Some advocates, including my own coworkers, have made principled arguments to me regarding why the information should be free and should be public immediately, but I’ve failed to see how a two or three day delay would, in most cases, cause a real harm to the public. If we want to combat the kind of behavior detailed by the Wall Street Journal, there are ways to do that. Commercial requesters are already separated out from all other requesters under the Freedom of Information Act (for fee purposes). The three day delay could be automatically waived in regards to commercial requesters. Or, all documents could be presumptively placed online, unless the requester specifically asks for a slight delay.
A three day delay before posting online would also help to address potential delays created by the practical implications of online posting. Whenever the government posts a document up online, it must comply with Section 508 Amendment to the Rehabilitation Act of 1973, a law that protects persons with disabilities. This law requires that all government documents must be machine readable. This is a fairly arduous process which might otherwise further delay the release of documents to the requester. Allowing the agency a few additional days to convert documents to machine readable format without delaying release to the requester may be an additional benefit.

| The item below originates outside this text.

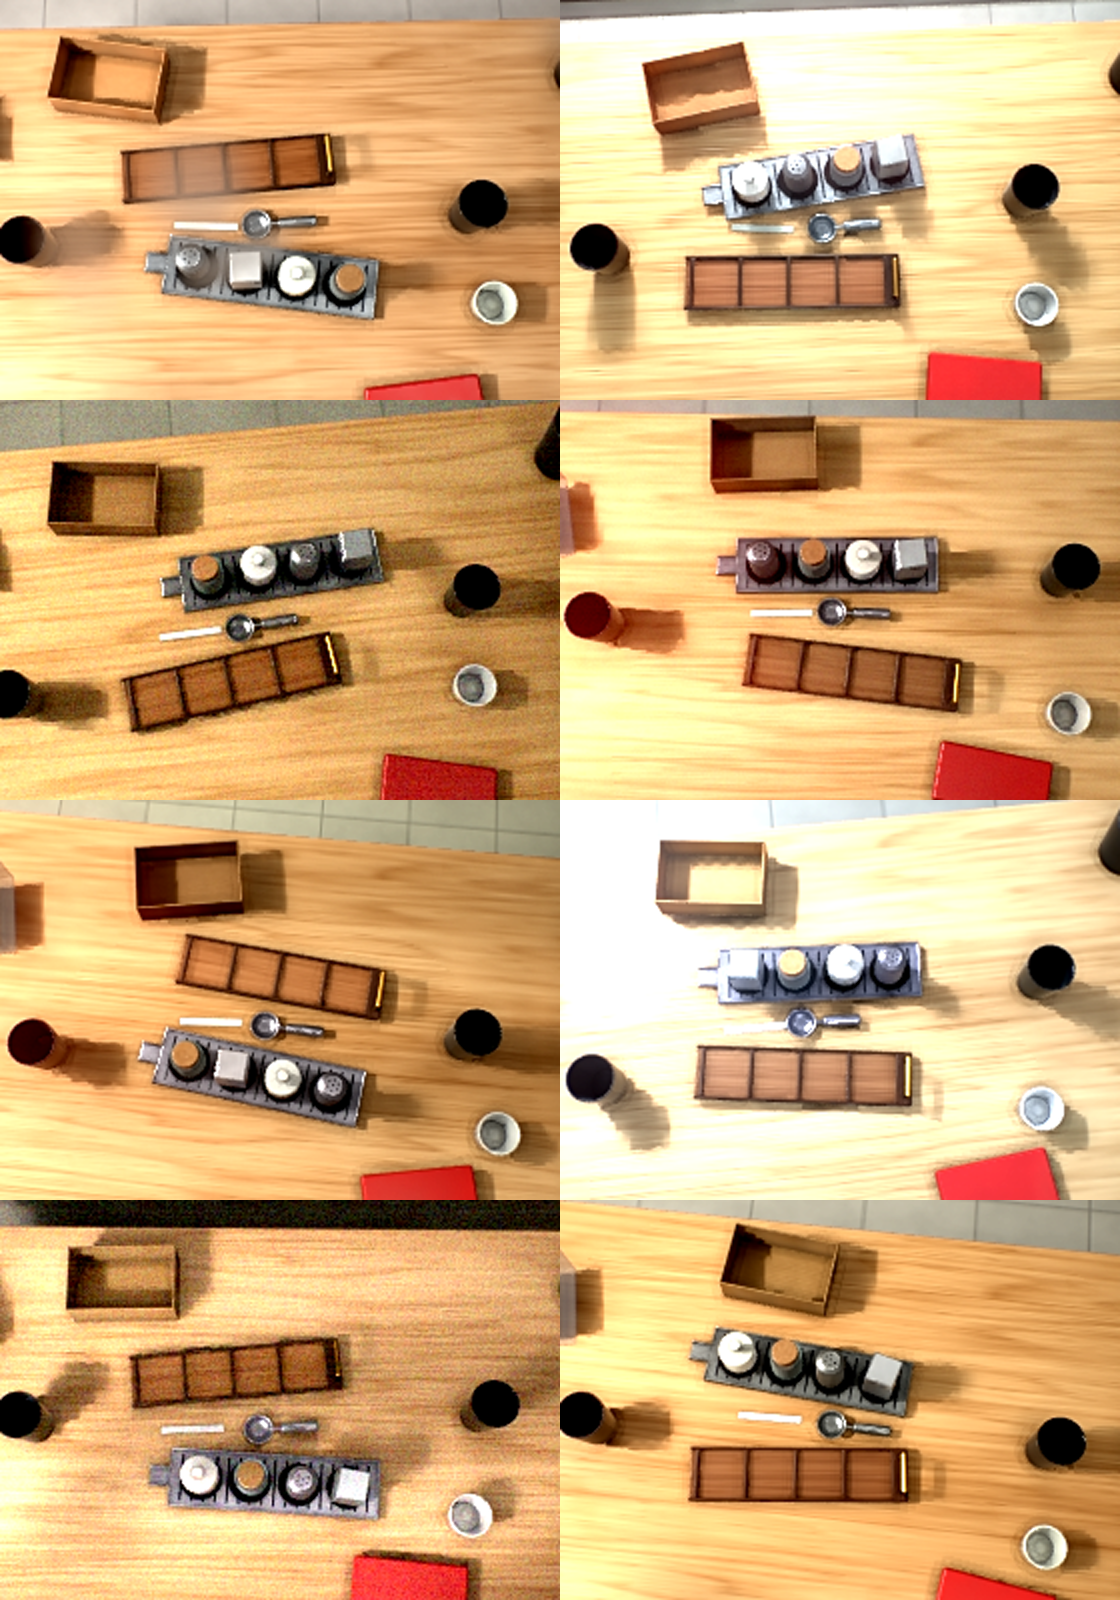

These are only a few solutions that could address the problem created by investment firms exploiting government information requested under the FOIA. While open government advocates may argue over what is the best way to get more information out to the public, it seems to be universally agreed that greater proactive disclosure would be laudable, and the Form 483s would be a great place to start. Also, as agencies move their FOIA systems online, mechanisms to track and affirmatively disclose frequently requested documents should be built in.